Recombinant Human papillomavirus 11 Protein E7 is expressed in E. coli and covers the complete protein sequence from amino acids 1-98. The protein carries an N-terminal 10xHis-tag and a C-terminal Myc-tag, which helps with both purification and detection processes. SDS-PAGE analysis shows the protein achieves greater than 90% purity, which appears to support reliable performance in research settings. This protein is for research use only.
HPV11 Protein E7 plays what seems to be a central role in studying how viruses interact with their host cells. E7 disrupts normal cellular control mechanisms, particularly those involved in cell cycle regulation. Its ability to alter host cell functions makes it an important research target for scientists trying to understand viral disease development and explore possible treatments.
Potential Applications
Note: The applications listed below are based on what we know about this protein's biological functions, published research, and experience from experts in the field. However, we haven't fully tested all of these applications ourselves yet. We'd recommend running some preliminary tests first to make sure they work for your specific research goals.
Human papillomavirus 11 Protein E7 is an oncoprotein that requires precise folding, proper zinc-binding domain formation (via two CXXC motifs), and specific tertiary structure for its functional activity in cell transformation and binding to host proteins like Rb. The E. coli expression system cannot provide the eukaryotic folding environment, and more critically, cannot support the zinc incorporation essential for E7's structural stability and function. The dual N-terminal 10xHis-tag and C-terminal Myc-tag may cause steric interference with the protein's functional domains. While the full-length protein (1-98aa) contains all functional residues, the probability of correct folding with functional bioactivity is extremely low without experimental validation of zinc incorporation and proper tertiary structure.

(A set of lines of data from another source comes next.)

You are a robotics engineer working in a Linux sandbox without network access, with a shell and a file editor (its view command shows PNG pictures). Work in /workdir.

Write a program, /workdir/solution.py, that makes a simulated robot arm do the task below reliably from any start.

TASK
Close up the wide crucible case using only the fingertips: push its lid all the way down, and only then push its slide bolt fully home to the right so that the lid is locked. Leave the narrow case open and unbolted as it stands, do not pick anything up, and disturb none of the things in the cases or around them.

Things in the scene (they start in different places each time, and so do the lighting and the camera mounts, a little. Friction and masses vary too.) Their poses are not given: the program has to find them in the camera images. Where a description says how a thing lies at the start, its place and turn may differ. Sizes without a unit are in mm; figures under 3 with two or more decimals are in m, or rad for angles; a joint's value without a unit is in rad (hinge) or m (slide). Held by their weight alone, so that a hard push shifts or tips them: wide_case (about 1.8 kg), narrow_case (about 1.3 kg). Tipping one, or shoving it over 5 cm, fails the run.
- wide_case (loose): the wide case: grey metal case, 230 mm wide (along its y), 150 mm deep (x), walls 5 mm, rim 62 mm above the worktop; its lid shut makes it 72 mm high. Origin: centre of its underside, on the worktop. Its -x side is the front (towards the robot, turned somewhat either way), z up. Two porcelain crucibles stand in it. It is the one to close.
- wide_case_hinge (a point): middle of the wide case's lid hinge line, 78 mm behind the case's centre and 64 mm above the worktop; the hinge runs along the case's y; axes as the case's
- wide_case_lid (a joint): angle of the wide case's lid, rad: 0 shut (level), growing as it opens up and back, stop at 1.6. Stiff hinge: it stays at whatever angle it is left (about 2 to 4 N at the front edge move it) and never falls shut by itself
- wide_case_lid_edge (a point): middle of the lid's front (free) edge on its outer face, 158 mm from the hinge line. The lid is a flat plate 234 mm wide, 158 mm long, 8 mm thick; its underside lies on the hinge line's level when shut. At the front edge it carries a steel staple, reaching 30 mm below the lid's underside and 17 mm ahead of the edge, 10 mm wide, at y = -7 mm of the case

1. Antibody Development and Validation
This application is highly suitable as antibody development relies on antigenic sequence recognition rather than functional protein folding. The full-length protein provides comprehensive epitope coverage for generating E7-specific antibodies. However, antibodies may not recognize conformational epitopes of the native, zinc-bound E7 protein.
2. Biochemical Characterization and Structural Studies
Basic biophysical analysis can be performed, but will not reflect native E7 structure. Techniques like circular dichroism spectroscopy may assess secondary structure, but the lack of zinc incorporation means the protein will not adopt its native conformation. Results will describe an artificial construct rather than the physiological oncoprotein.
3. ELISA-Based Detection Assay Development
This application is feasible but has limitations. ELISA development relies on antigenic recognition, but the misfolded protein may not present native conformational epitopes, potentially reducing assay sensitivity for detecting antibodies against physiological E7.
Final Recommendation & Action Plan
This E. coli-expressed HPV11 E7 with dual tags is unsuitable for functional studies due to the essential requirement for zinc incorporation that cannot be met in this expression system. The protein will lack the proper zinc-binding and tertiary structure necessary for authentic oncoprotein function. Applications 1 and 3 can proceed, but with awareness that they will primarily target linear epitopes. Application 2 provides only a basic characterization of the misfolded protein. For reliable E7 research, use mammalian-expressed protein with verified zinc incorporation or implement refolding protocols with zinc supplementation followed by rigorous functional validation.